Showing posts with label Blog action day. Show all posts
Showing posts with label Blog action day. Show all posts

Thursday, October 15, 2009

Blog Action Day--Climate Change

Today is blog action day.
In the CNMI, what is supposed to happen according to our laws, is that once a person owes a debt and the court renders a judgment in the creditor's favor, then the creditor can execute on the judgment either by getting a writ of attachment of particular, identifiable, non-exempt property, or the court can enter an order in aid of judgment based on ability to pay.

If the debtor has non-exempt property to satisfy the debt, there are no problems. The real issues come up when the debtor doesn't have property or income to pay off the debt.

The court is supposed to fashion an order to pay based on a debtor's ability to pay, which, under our statutes, recognizes that people need to be able to keep whatever income is needed to support themselves and their family.

And in fact, there are debtors who do not have the ability to pay--either because they are unemployed, have jobs paying low wages, have large families to support, or face a combination of these factors.

What our Courts assume is that every person who works has the ability to pay, regardless of income and regardless of size of family and responsibilities of support. This directly undermines the Legislative balance of creditor and debtor rights and creates onerous orders for poor people to pay.

A legitimate debt does not cancel the law that protects a debtor's income for the purpose of supporting himself and his family. But it does in the eyes of the Courts.

And we need a climate change in the courts to recognize that debtors' rights exist, and some do not have the ability to pay.

Another issue, even more serious, is the repeated efforts by the court to order unemployed debtors to get work; and to make these orders under threat of jail. If an unemployed debtor doesn't go look for work to the court's satisfaction--usually 10 applications every reporting period, which could be a month or 2 or 3 (even if he's looked for work for years!), he will be put in jail for contempt.

You can read some good posts on MLSC's recent work trying to stop this practice at our DAY IN COURT blog.

It's all about climate change. It's about a change in attitude and mindset that recognizes the fundamental beauty of the U.S. Constitution's protections of liberty and freedom from involuntary servitude.

Should people be working? Yes. Should they look for jobs? Yes. But should the power of the state be used to enforce private interests and lock people up because they don't work? No.

Small encroachments lead to bigger encroachments. There is no good reason to be ordered to work to pay off creditors: this is debt bondage and it needs to be stopped.

We also need a better climate for employment that provides jobs, provides incentives to work, and balances human dignity and rights with economic gain and activity. Ordering people under threat of jail to go get jobs because they owe money won't take us in the right direction.

It's all about climate change.

Wednesday, October 15, 2008

On Poverty

October 15, 2008 is Blog Action day, committed to the discussion of poverty.

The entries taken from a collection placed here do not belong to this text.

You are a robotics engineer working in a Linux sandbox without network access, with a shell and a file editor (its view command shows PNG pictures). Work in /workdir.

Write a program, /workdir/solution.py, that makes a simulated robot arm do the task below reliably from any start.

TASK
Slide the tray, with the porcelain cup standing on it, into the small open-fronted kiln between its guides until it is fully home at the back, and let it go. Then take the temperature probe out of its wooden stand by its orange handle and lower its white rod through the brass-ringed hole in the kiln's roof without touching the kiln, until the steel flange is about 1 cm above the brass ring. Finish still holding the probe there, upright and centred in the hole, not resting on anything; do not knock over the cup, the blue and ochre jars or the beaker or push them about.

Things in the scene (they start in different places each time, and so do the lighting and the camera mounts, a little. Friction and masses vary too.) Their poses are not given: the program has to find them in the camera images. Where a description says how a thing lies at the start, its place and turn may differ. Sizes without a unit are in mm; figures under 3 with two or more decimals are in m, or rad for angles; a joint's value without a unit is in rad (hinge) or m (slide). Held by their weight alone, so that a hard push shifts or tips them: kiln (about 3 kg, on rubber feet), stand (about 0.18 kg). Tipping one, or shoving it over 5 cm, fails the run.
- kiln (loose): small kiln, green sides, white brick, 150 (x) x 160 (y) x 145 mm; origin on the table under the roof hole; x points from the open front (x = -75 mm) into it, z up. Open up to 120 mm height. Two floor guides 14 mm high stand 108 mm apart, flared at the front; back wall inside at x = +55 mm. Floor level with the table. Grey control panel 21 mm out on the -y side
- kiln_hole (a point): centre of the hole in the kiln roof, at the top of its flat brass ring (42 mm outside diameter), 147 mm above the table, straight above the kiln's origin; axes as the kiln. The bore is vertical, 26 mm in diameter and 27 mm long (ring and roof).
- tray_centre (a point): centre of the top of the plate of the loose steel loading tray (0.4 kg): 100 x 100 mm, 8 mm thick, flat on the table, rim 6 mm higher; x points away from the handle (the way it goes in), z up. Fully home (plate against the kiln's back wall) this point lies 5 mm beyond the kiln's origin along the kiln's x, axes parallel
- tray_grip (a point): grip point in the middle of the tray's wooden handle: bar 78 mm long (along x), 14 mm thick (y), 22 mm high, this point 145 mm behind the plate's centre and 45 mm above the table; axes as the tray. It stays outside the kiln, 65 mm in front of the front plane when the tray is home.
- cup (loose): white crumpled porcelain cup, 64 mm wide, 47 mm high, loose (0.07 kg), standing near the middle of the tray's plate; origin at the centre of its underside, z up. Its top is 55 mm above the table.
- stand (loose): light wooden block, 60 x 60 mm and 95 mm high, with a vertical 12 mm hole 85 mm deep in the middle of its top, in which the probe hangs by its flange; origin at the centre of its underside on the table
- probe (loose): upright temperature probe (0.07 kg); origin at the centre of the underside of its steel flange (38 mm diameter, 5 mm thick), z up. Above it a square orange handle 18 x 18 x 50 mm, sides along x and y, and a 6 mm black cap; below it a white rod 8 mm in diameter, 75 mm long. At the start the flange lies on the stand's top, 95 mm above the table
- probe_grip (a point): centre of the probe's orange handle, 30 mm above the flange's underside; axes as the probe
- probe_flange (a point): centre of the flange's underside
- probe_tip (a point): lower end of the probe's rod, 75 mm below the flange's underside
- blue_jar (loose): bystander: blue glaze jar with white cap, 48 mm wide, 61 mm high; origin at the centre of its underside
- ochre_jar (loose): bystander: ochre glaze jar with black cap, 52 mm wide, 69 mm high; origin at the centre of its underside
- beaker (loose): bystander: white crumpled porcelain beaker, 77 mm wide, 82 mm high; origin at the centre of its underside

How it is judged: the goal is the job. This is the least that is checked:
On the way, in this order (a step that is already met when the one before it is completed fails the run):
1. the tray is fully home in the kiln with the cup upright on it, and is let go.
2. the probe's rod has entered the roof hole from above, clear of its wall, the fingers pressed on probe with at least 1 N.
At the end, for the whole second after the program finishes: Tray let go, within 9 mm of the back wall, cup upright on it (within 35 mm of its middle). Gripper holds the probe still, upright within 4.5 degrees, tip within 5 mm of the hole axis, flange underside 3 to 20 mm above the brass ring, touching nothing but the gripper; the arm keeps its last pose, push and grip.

Where to begin? Causes? Resultant problem? Solutions?

These are just my random thoughts.

I've been a poverty lawyer for more than 30 years. I help low income (and no income) clients get access to justice by having me, a free lawyer, represent them in court. I only handle civil cases, and I work for a private non-profit agency that is one of hundreds of such organizations funded in part by the U.S. government's Legal Services Corporation.

Lawyers are not the first line of defense for poor people. They need food, shelter, clothing, medical care. The children also need free, public, appropriate education. These are critical needs.

But lawyers can help poor people use what little they have to get their basic needs met; can advocate for them to get benefits from programs that may help; and can try to protect them from being cheated out of the basic fairness of being heard when they are involved (or need to be involved) in some litigation.

As with all goods and services needed by the poor, there aren't enough poverty lawyers to do the job. And so we get put into the horrible position of deciding what is a "priority" and whose case isn't important enough for our limited resources.


Some have no sympathy for the poor. They view poverty as a result of laziness or stupidity or personal fault (criminal conduct, bad health habits). There is no doubt that there are lazy and stupid, the criminal and those who don't take care of themselves, among the poor. But these same attributes can be found among the middle class and the rich. These individual traits do NOT explain poverty.

The successful do not want to believe that the system that has allowed them to progress is somehow unfair. There is a resentment by people of means toward the indigent because, if the system is wrong, then their success isn't as meaningful; and a change in the system could also change their own personal fates.

Poverty exists throughout the world, and has existed throughout the centuries. In hindsight, we can easily see that the feudal system kept the masses in poverty and illiteracy --as a system. But we are blinded to the faults of our current economic system.

Our current capitalist system is definitely an improvement over feudalism. We have a larger middle class and some protections for the poor. But there is a staggering discrepancy between those at the top of the economic ladder and those at the bottom, and there is no real way to eliminate the bottom rungs. If those at the bottom manage to move up, someone in the middle will be moving down.

I don't have answers. I don't know what are solutions. (I'm not embracing socialism here because I'm not all that knowledgeable about the ins and outs of such an option.)

I only know that we must keep trying. We must recognize that poverty is with us, not because individuals are weak or bad, but because our system needs improving.